– Понимаю. Это тоже к делу не пришьёшь.
– Я и копаю.
– Это правильно. Копай. Дальше.
– С ними вместе живёт заведующий домоуправлением Ким Николай Петрович. По документам – кореец. Кто они друг другу – Уткина, мальчишка, кореец? Я прошёл лично по подъездам. Кима этого уважают, как падишаха, ей-богу.
– Не боятся?
– Это и удивительно, Батя. Дворники – гренадёры. Чистота везде – слушай, тебе надо самому на это посмотреть. Живёт эта троица на чердаке. Втроём, больше никого. Ну, и… Ты читал, что Колумб про эту квартиру пишет?
– Читал я, читал. Занятно. Не повторяйся. Давно этот Ким там заправляет?
– С восемнадцатого года. Приехали они из Питера. Практически сразу Кима комендантом назначили. Это не один дом, четыре, просто под одним номером – стена к стене, колодцем.
– И везде так?
– Как?
– Чистота и порядок.
– Абсолютно.
– Интересно. А жильцы? Сплетни какие?
– Вот, Батя. Сплетен нет. Николай Петрович – царь, бог, отец родной. Нет перебоев с водой, с отоплением, с канализацией.
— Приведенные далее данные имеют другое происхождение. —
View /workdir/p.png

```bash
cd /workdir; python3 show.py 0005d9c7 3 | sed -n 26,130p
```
Слесаря трезвые.
– Это как? – Вавилов, кажется, впервые за всё время разговора по-настоящему удивился – не зажёг новую папиросу от предыдущей. – Сан Саныч, ты это о чём?
– Об этом самом. Образцовое хозяйство. Хоть сейчас на доску почёта. Да и висит, конечно.
– Был у районного уже?
– Обижаешь, Батя.
– Ты рапорт когда напишешь?
– Когда Скворушка выйдет, – покаянно хмыкнул Городецкий. И добавил – с нарочитой плаксивостью в голосе: – Ну, Батя…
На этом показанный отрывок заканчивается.